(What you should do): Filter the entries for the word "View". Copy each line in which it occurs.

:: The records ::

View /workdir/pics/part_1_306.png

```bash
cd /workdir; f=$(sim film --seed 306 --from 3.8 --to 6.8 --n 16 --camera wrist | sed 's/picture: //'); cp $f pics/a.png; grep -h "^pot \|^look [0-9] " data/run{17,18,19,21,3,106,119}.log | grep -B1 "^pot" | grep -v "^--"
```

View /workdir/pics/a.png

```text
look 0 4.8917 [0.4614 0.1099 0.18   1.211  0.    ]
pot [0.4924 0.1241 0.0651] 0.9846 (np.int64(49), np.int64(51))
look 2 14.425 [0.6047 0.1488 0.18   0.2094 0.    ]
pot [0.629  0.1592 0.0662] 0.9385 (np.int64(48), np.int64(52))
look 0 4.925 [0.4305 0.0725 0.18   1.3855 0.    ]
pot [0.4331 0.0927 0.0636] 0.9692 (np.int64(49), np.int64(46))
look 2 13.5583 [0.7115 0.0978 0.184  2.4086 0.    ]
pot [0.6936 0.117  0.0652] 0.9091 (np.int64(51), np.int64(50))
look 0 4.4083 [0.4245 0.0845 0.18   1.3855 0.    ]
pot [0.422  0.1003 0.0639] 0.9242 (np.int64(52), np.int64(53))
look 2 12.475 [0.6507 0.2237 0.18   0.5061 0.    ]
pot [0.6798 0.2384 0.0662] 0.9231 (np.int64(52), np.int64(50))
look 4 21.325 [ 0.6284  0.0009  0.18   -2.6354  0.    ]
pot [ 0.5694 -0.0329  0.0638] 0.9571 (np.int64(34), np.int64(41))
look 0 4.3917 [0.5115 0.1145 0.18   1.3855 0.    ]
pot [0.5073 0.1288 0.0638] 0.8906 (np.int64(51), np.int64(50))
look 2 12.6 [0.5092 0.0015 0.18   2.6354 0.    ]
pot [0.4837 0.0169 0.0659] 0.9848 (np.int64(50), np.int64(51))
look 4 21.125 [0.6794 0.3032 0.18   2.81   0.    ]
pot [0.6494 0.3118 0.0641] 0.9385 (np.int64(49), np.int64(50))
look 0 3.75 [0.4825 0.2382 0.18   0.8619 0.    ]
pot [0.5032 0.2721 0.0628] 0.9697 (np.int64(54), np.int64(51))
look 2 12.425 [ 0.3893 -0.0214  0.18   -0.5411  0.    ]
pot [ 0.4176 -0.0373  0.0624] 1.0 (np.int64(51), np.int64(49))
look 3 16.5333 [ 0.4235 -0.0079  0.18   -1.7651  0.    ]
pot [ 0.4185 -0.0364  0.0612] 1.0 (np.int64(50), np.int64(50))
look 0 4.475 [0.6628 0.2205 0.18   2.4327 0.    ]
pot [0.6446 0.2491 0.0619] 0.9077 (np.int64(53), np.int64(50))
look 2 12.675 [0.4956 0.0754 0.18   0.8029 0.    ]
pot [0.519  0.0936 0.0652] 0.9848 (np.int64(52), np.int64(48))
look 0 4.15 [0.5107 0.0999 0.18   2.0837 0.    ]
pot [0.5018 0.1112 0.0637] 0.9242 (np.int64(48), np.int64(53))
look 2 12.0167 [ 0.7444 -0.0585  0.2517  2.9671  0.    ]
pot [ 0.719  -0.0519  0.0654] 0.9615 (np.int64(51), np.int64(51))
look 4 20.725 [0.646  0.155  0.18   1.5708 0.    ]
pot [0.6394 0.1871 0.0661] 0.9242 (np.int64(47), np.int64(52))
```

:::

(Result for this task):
View /workdir/pics/part_1_306.png
View /workdir/pics/a.png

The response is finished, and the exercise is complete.